The present invention relates to various improvements in connection with pixellated display devices (that is, devices that display an image to a user) and pixellated imaging devices (that is, devices that acquire an image for instance from a scene or by scanning a transparency).

BACKGROUND ART

Many conventional display devices use a screen with a square lattice pattern of pixel devices 50 as shown in FIG. 16. A problem with square lattice patterns is that images can be subject to aliasing. Image distortion due to aliasing is apparent in the diagonal line of dark pixels shown in FIG. 16.
Similar aliasing problems exist in conventional imaging devices.
One approach to this problem is to use a non-square matrix of pixel devices 51 as shown in FIG. 17. This results in images with different distortion characteristics, as can be seen by comparing the diagonal lines in FIGS. 16 and 17.
Various other non-square lattice patterns (including hexagonal) are described in U.S. Pat. No. 5,311,337.
A problem with these non-square patterns is that they require the manufacture of a new screen, with the pixel devices arranged in the desired pattern.
Another problem is that image distortion will still be present, even in hexagonal pixel patterns.

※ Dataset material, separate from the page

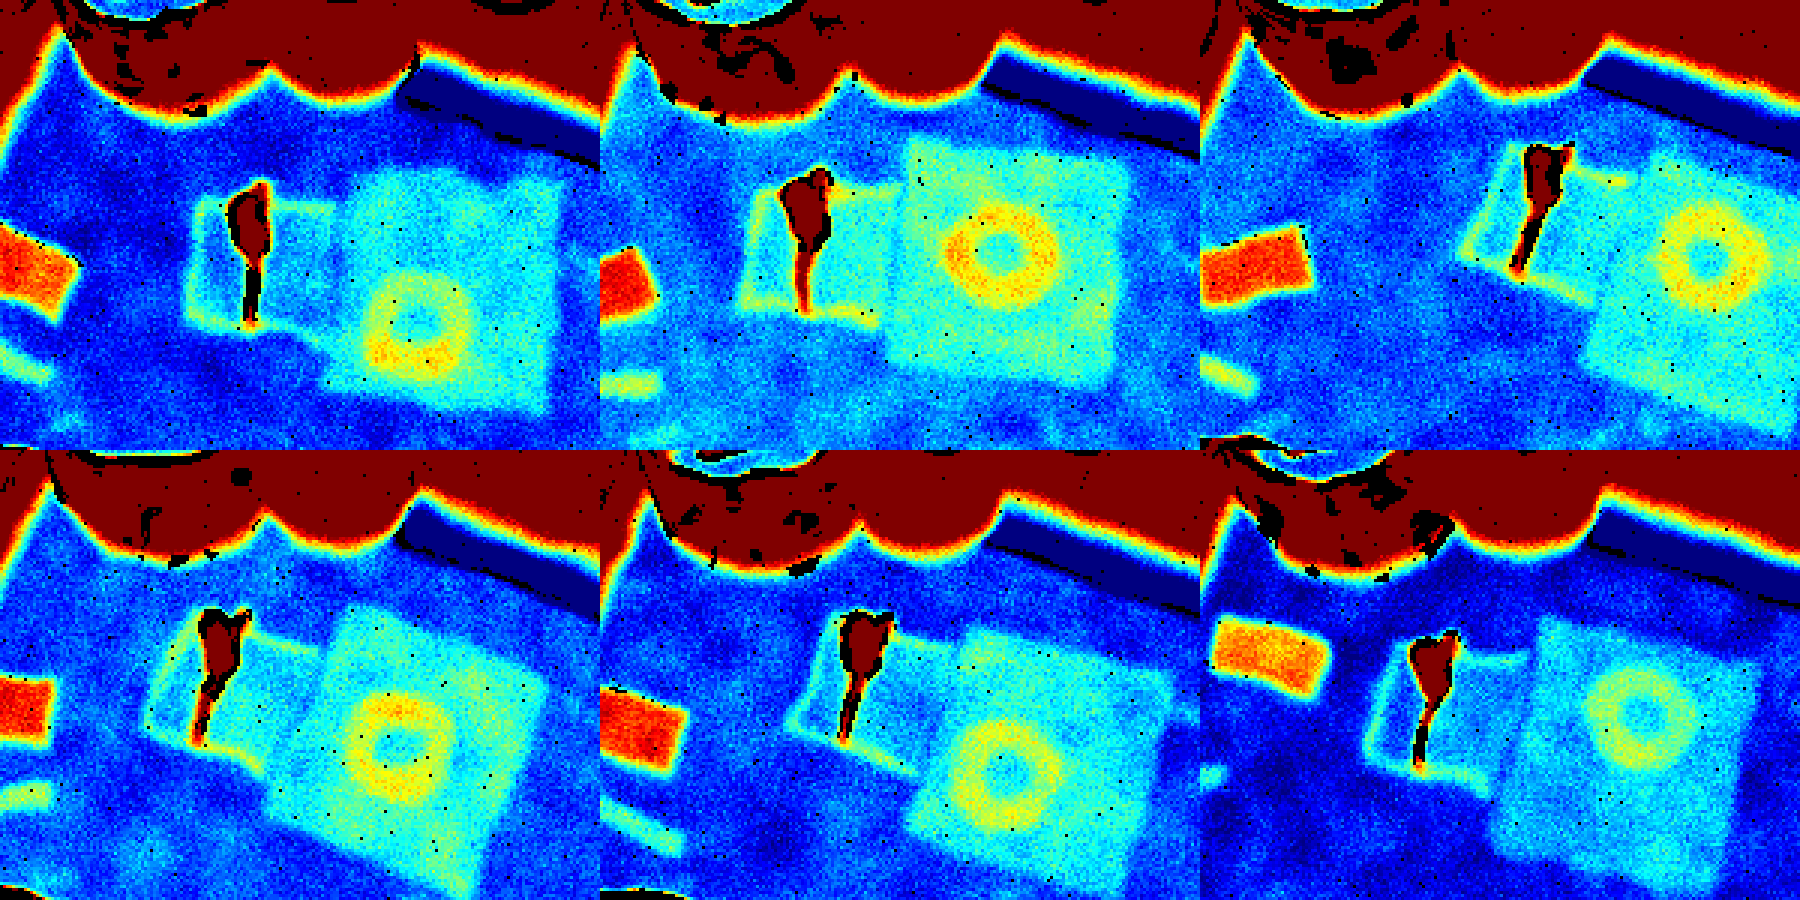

DISCLOSURE OF THE INVENTION

A first aspect of the invention provides an optical layer having an array of light guides, each light guide having a first end and a second end, the first ends being arranged in a first lattice pattern, and the second ends being arranged in a second lattice pattern.
A second aspect of the invention provides a display screen including an array of pixel devices arranged in a first lattice pattern; and an optical layer having an array of light guides, each light guide having a input end and an output end, the output ends being arranged in a second lattice pattern, and the input ends being arranged in the first lattice pattern and directed towards the pixel devices whereby the light guides guide light from the pixel devices from their input ends to their output ends.
A third aspect of the invention provides an imaging screen having an array of light sensitive pixel devices arranged in a first lattice pattern; and an optical layer having an array of light guides, each light guide having a input end and an output end, the input ends being arranged in a second lattice pattern, and the output ends being arranged in the first lattice pattern and directed towards the pixel devices whereby the light guides guide light from their input ends to their output ends and onto the pixel devices.
The first aspect of the invention provides an optical layer which can be superimposed on a conventional screen to convert the screen into a different lattice pattern. The optical layer may be removable, to enable the layer to be transferred onto a different screen.
The second aspect provides a display screen in combination with the optical layer. The third aspect provides an imaging screen in combination with the optical layer.
The light guides preferably have light reflecting walls which each guide light from a respective pixel device. These walls may be internal facets, may be formed from a different material to the rest of the optical layer, or may be formed by chemically treating the optical layer (for example by doping).
Typically at least some of the light reflecting walls are non-parallel.
The optical layer may convert between any two lattice patterns. For instance it may convert between the lattice patterns shown in FIGS. 16 and 17.
In a preferred embodiment the second lattice pattern is hexagonal. This enables a hexagonally sampled image data set to be used. Hexagonally sampled data sets have various advantages due to their high rotational symmetry. For instance it is more computationally efficient to perform image rotations, enlargements or reductions, compared to data sets sampled on the basis of a square sampling pattern.
There may be a gap between the pixel devices and the optical layer. However preferably the optical layer physically engages the pixel devices.
The optical layer is particularly useful in a hand-held, portable display device such as a Personal Digital Assistant (PDA); or a cellular, WAP or 3G telephone.
Typically the screen is provided in a display device having a screen drive for driving the pixel devices. The display device may receive data compatible with the second lattice pattern. In this case, no data resampling is required. However in a preferred example the display device includes a resampler programmed to:

- a) receive image data in a format compatible with the first lattice pattern,
- b) resample the image data into a format compatible with the second lattice pattern, and
- c) output the resampled image data to the screen drive.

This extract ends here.